Living in Courage: Three Vignettes Vlog

“Most often, after you have completed something you didn’t want to do, you wonder why you were so worried in the first place.”

~Madisyn Taylor, Daily Om

I feel like I live a double life – the life of an introvert forced to become an extrovert. As a teacher and leader at school, I’m constantly expected to stand up, speak up, and innovate. I love experimenting with lessons in my classrooms, integrating new technology into my teaching, and finding exciting, experimental ways to jazz up my teaching. Not much phases me in my work life. After 24 years, I’m comfortable with who I am, what I do, and that I can get the desired results. It doesn’t take much courage; it’s natural.

 In my personal life right now, it’s a different story. I feel most comfortable in old routines, sinking into the safety of the predictable and sure thing. I default to pattern, to embrace only the tiniest amount of change. This year has tried me to the core, pushing my acceptable comfort levels to the bursting point. I breathe in change and exhale a need for consistency, but it’s slow coming. I’m parenting differently, I’m living differently. Some days it feels almost normal; others, I wonder how I landed here. It takes extraordinary courage some days just to make any sense at all.

Last month, about two days before the deadline, I took a deep breath in and hit ‘submit’ on a live spoken word production called “Listen To Your Mother: Giving Motherhood a Microphone”. I’ve wanted to audition for years, but always found it too inconvenient to commit to something that big at this time of year – normally a time when I’m in and out of the snow, driving up and down the state to ski races on the weekends and watching track meets during the week.

But this year, all that changed…so I decided to change, too. I went with courage.

And to my absolute surprise, my essay made it through the first cut, and I passed the in-person audition. No excuses anymore – it’s official. I am part of the 2015 Listen To Your Mother cast in Plumas County, California. You can read all about LTYM here, but for now, I need to get comfortable in front of a microphone; no hiding behind the keyboard now. I’ll be reading my essay, Extraordinary in the Ordinary, live on April 30, and it will be taped and broadcast on the LTYM You Tube channel this summer. Ack!

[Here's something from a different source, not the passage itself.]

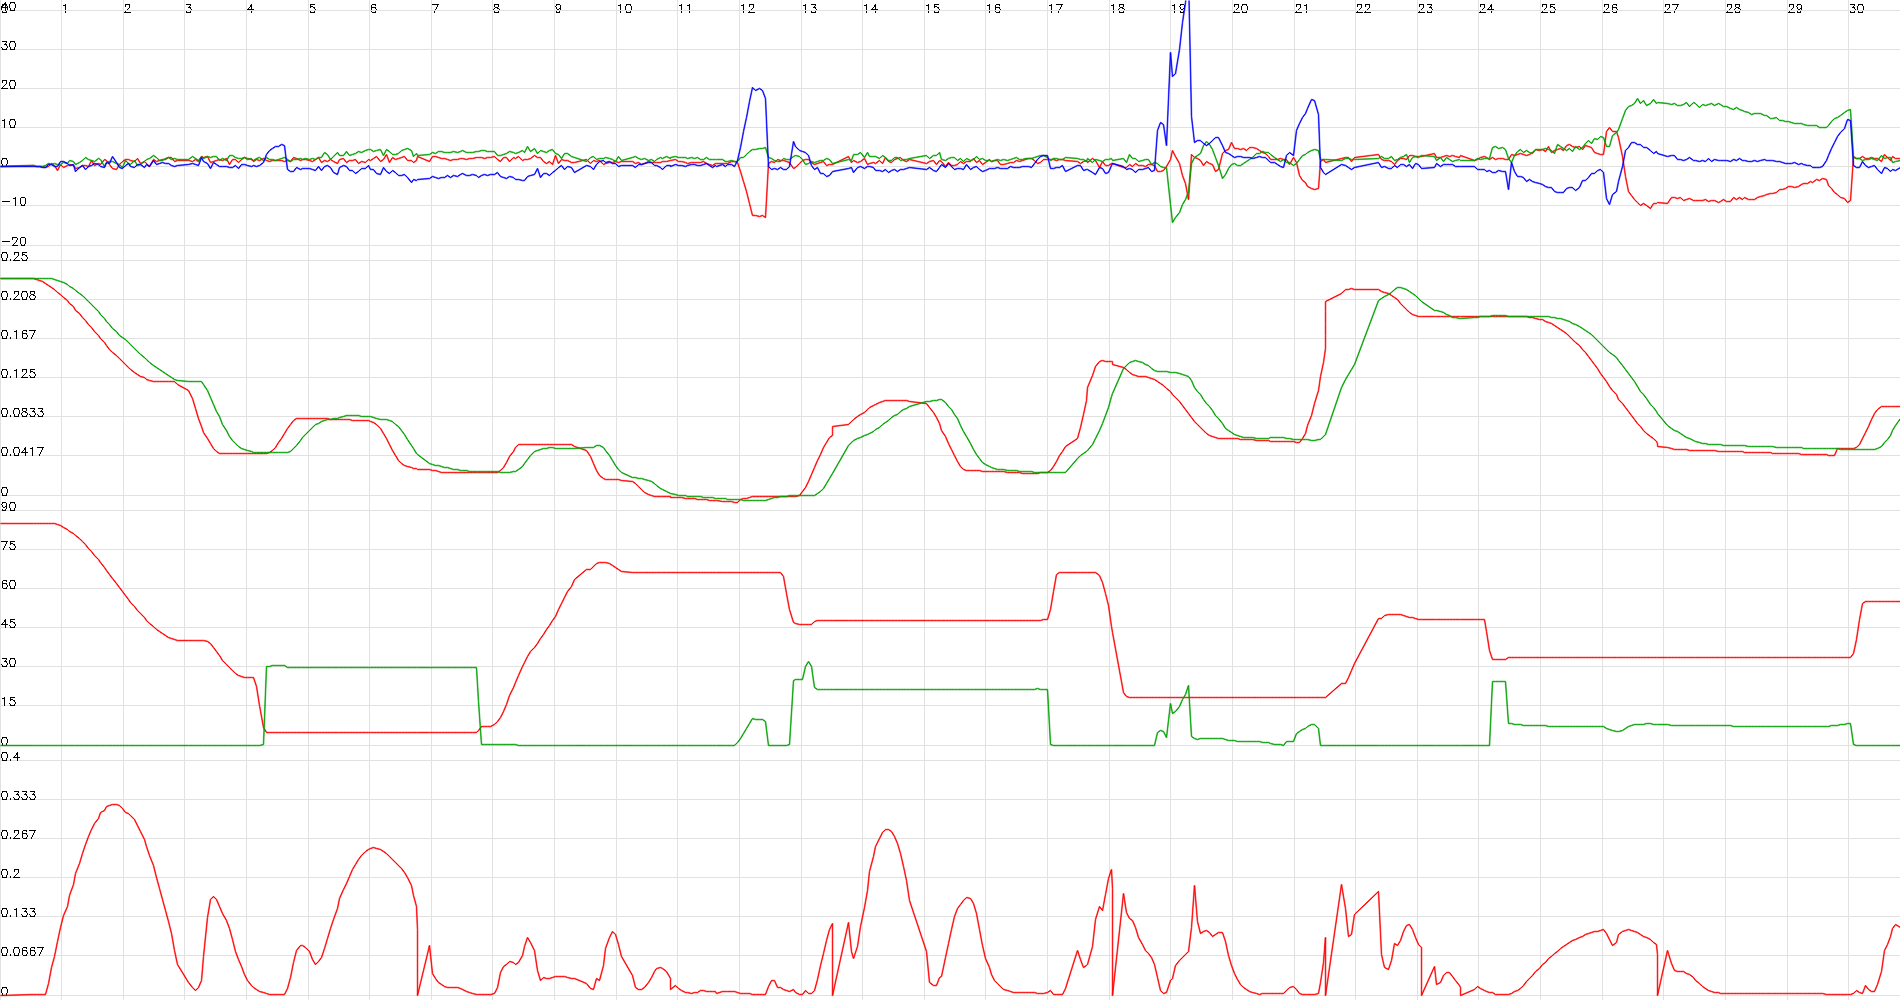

In an effort to embrace change and live in courage, I’m stepping out into new territory today…my first attempt at vlogging. This piece was originally written after I read the book The Execution of Noa P. Singleton by Elizabeth L. Silver. The book was about survival, and how we create stories to help us muddle through life and make sense of the world around us. It reminded me of three distinct times in my life where the theme of power was prevalent: in my childhood, in my twenties, and recently, as a forty-something mom.

Step one complete. Less worried now than I was before…and luckily, I still have a month to rehearse.

Jennifer Wolfe

Jennifer Wolfe, a writer-teacher-mom, is dedicated to finding the extraordinary in the ordinary moments of life by thinking deeply, loving fiercely, and teaching audaciously. Jennifer is a Google Certified Educator, Hyperdoc fanatic, and a voracious reader. Read her stories on her blog, mamawolfe, and grab free copies of her teaching and parenting resources.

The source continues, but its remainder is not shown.